Taking into account the circumstances preceding the battle, that Sten Sture's troops marched towards Stockholm from the South and Christian's ones from his camp on Södermalm to meet them, makes a location along the Göta highway a likely place for the skirmish. This is consistent with the above sites, also located around the same site: Brännkyrka church, Örby mill and southern slopes towards Årstafältet. Valla field which are also listed as a possible site is a direct continuation of the northern slope towards Årstafältet.

A number of other places have also been suggested. One theory is that the battle was fought at Victory Memorial (Sigridsmynde), between Brännkyrka and Huddinge churches.

==Battle==
No reference to the battle were made by the contemporaries but it was mentioned in Swedish and Danish sources several years later.

===According to Swedish sources===
Swedes attempted the attack first during the daylight but the Danes were alerted by a sentry located around Långbro gård, Älvsjö so the attack failed. Consequently, the Danish army attacked the southern flank but the Swedes repelled the attack and eventually broke through their defense line. This coincided with the appearance of Swedish reinforcement as a part of the foot soldiers that were not yet involved into the battle and who intervened in the attack. In result the Danish front was dissolved and fled. During the escape Danish heavy cavalry was caught in the swamps. Sture took 300 prisoners with him in Stockholm. It is reported that 1600 farmers have remained on the battlefield.

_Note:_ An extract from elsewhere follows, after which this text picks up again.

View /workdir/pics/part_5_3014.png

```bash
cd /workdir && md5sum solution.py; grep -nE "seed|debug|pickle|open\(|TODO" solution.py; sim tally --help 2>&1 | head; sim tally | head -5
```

It was believed that Gustav Vasa held the Swedish banner during the battle but this is now contested. On the other hand, he possibly participated in the battle, at least he was shortly afterwards among Sten Sture's troops.

===According to Danish sources===
The Danish historian Professor Allen writes: "The first Swedish attack was repulsed and at the second they were thrown away and was chased into the woods. During the persecution the Danish troops were disordered and divided into small clusters. Swedes took advantage of the situation. Under the coverage of the woods they gathered again and broke unexpectedly into a single attack. Danes could not withstand due to the disordered state, whereby they were. Especially the German soldiers were driven out in a quagmire or marsh, and found their death over there. The Danes retreated to Södermalm."

==Aftermath==
After the battle the Danes withdrew to their camp on Södermalm. After that negotiations were started and an agreement was reached on September 12, 1518 to set up a treaty for a new meeting in July 1519. After that Christian sailed away with the hostages he had before the negotiations.

The Swedish troops managed to capture hundreds of Union troops, at the cost of at least 1,000 of their own being killed.

==References in arts and literature==
The Peder Svart's chronicle, written upon Gustav Vasa's request, gives the battle a major role in Gustav Vasa's life. And while the fact that he hold the Swedish banner during the battle is now considered as less likely, the battle is still represented as the first significant achievement of his.

In the Vasa Choir of Uppsala Cathedral there are seven frescoes painted by Johan Gustaf Sandberg between 1831 and 1838 that depict important events in Gustav Vasa's life, where the painting of the Battle of Brännkyrka with Gustav Vasa in the background is the first.

There are multiple references to the battle in literature where it is represented as a major event in Gustav Vasa's life. As well as in poetry and folk songs. One of the earliest references in 1800s it is mentioned in Geijer and Afzelius, Swedish Folk Songs in 1880, that begins with Swerighis menn achtar iagh att loffwa.